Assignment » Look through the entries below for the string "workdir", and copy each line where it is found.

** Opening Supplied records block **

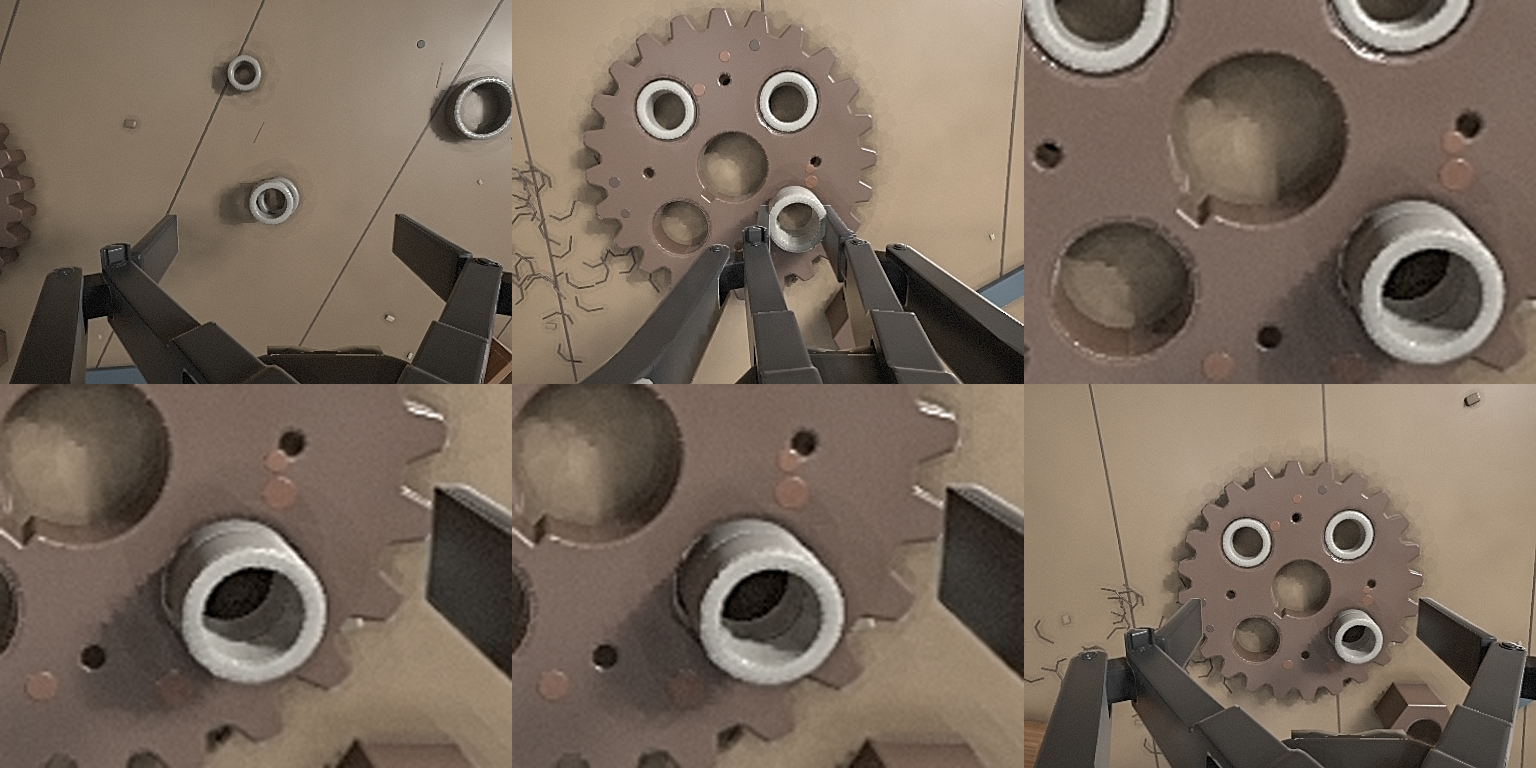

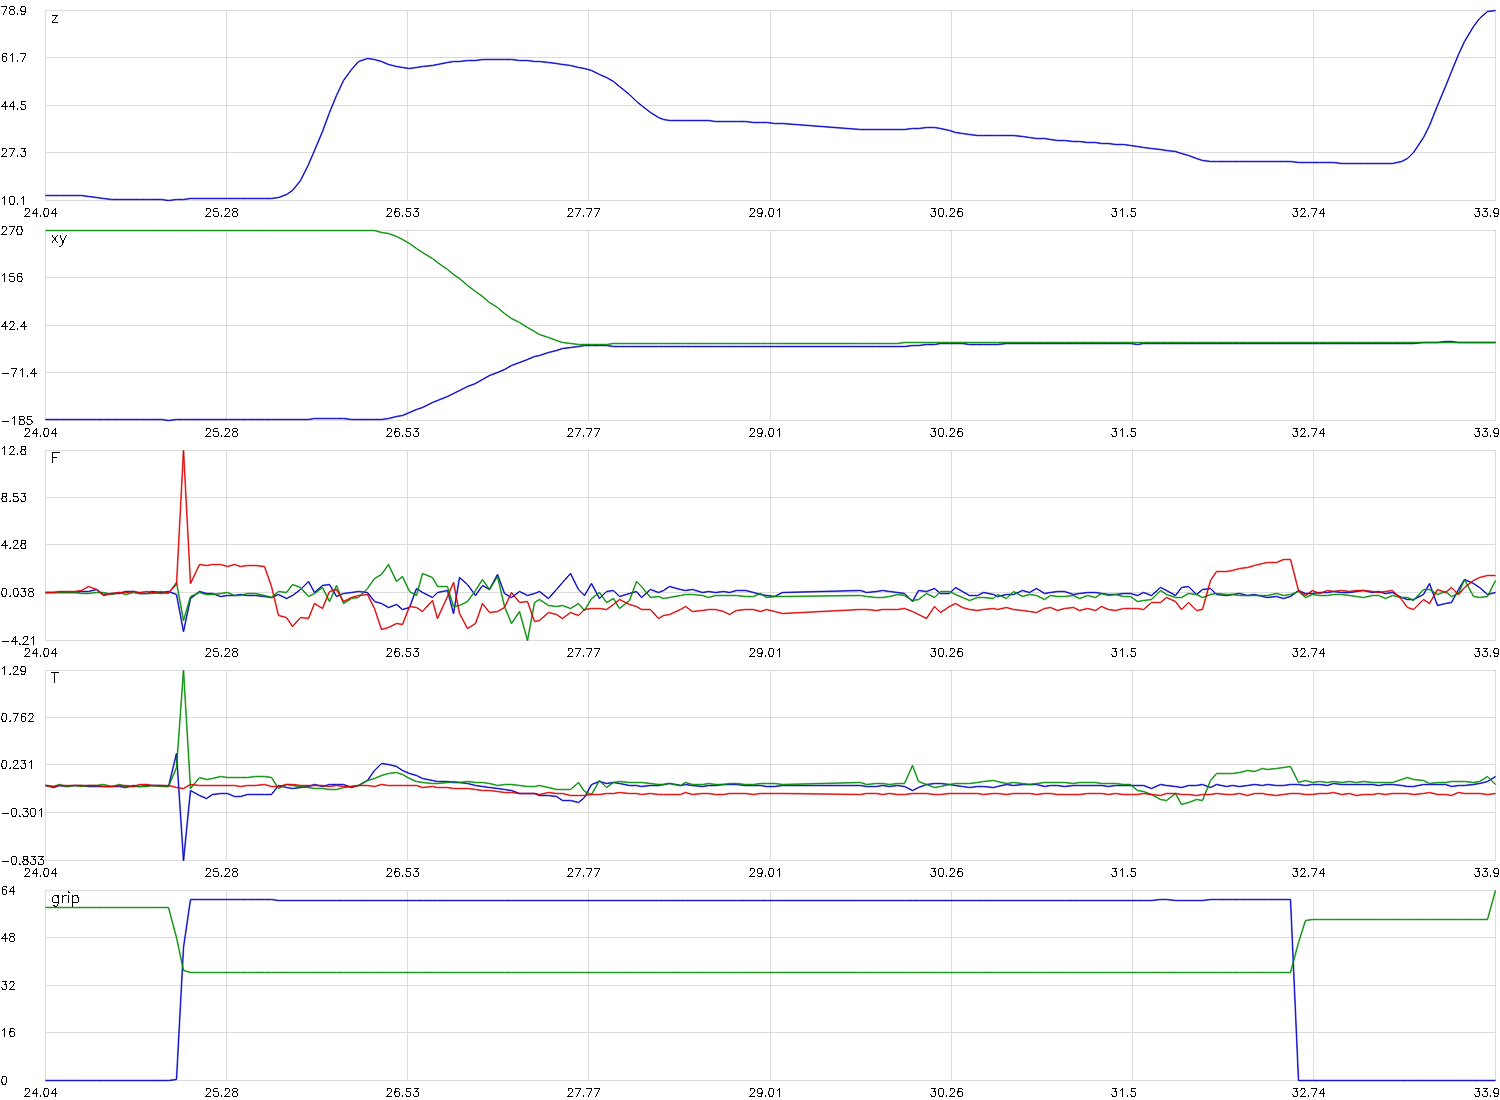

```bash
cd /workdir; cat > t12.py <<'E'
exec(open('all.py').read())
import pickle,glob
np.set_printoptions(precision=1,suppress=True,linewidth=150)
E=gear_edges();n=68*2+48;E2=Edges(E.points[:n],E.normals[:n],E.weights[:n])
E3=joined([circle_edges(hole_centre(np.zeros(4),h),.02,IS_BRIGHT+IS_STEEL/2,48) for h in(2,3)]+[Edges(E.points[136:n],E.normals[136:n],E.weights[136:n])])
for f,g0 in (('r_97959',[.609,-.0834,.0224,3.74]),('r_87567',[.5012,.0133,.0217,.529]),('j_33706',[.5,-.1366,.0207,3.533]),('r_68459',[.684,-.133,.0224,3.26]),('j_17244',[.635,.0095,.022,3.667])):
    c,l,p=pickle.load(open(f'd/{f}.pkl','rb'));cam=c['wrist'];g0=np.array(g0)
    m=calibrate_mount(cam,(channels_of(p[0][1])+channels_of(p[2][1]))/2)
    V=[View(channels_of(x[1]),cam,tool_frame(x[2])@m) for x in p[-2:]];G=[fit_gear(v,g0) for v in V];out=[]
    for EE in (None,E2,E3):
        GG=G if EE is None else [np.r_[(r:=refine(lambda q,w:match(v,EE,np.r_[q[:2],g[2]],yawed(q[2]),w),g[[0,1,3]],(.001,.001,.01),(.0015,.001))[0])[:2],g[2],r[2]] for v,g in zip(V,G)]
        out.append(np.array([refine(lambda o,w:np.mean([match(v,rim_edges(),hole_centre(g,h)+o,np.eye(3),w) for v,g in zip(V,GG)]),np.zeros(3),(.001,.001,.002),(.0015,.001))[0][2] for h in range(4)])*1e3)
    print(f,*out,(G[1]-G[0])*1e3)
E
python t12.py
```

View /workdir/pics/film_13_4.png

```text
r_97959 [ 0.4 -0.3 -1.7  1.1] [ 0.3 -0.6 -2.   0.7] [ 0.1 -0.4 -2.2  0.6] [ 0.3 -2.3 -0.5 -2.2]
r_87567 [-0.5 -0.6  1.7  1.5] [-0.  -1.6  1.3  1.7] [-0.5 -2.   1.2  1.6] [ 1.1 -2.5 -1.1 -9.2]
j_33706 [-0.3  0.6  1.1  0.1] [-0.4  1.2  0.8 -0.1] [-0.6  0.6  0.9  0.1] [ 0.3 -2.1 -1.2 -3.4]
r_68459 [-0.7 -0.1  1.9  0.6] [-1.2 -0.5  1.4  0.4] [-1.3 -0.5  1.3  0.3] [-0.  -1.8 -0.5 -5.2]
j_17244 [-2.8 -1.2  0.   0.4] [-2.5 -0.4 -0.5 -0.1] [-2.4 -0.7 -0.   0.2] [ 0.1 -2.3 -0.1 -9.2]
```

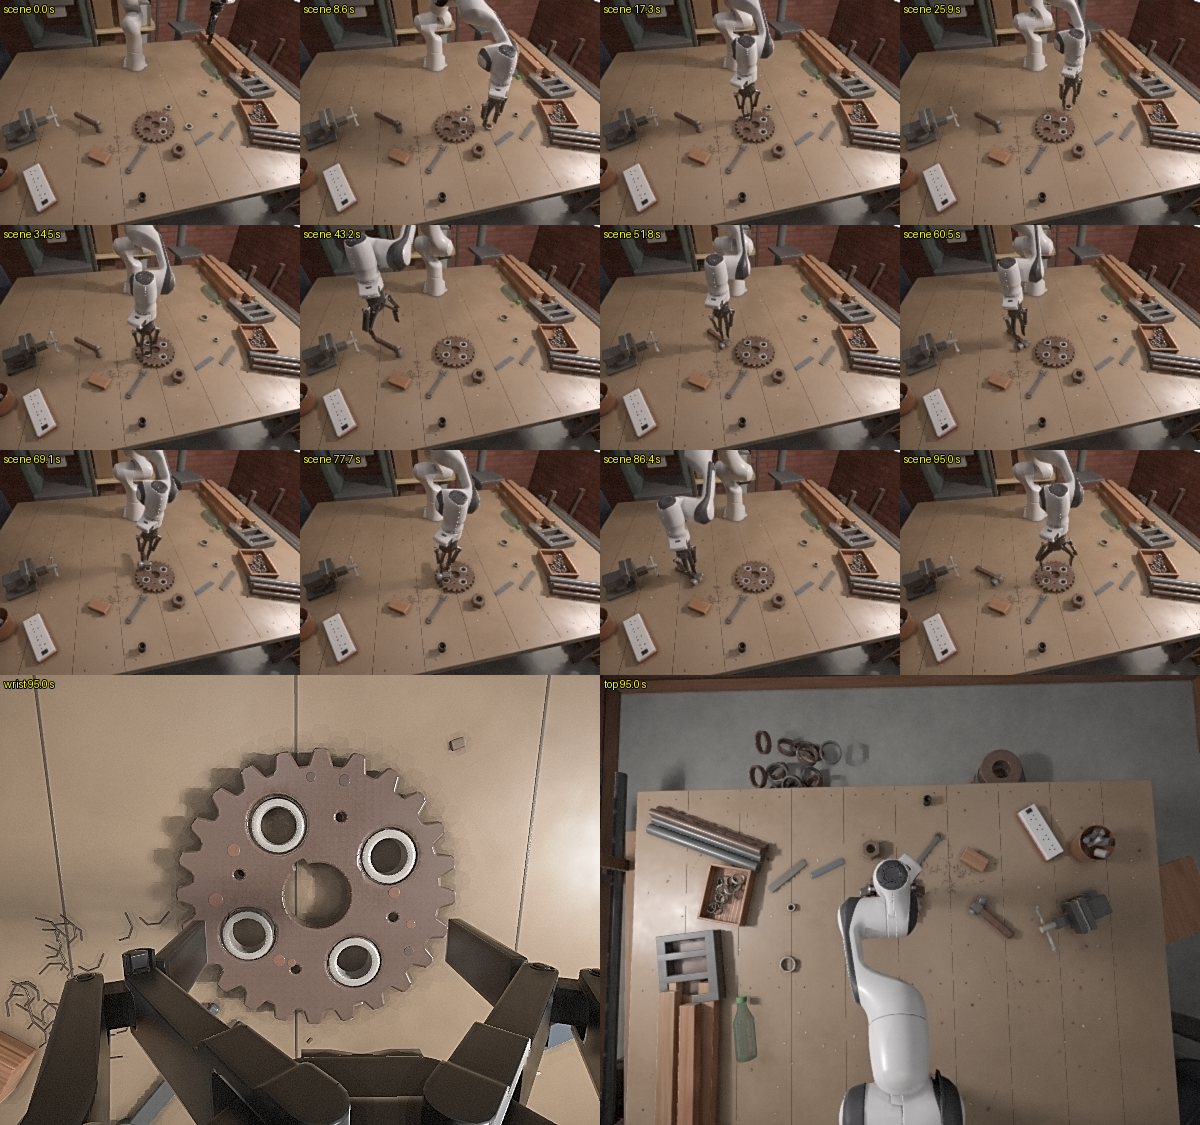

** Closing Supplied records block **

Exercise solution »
cd /workdir; cat > t12.py <<'E'
View /workdir/pics/film_13_4.png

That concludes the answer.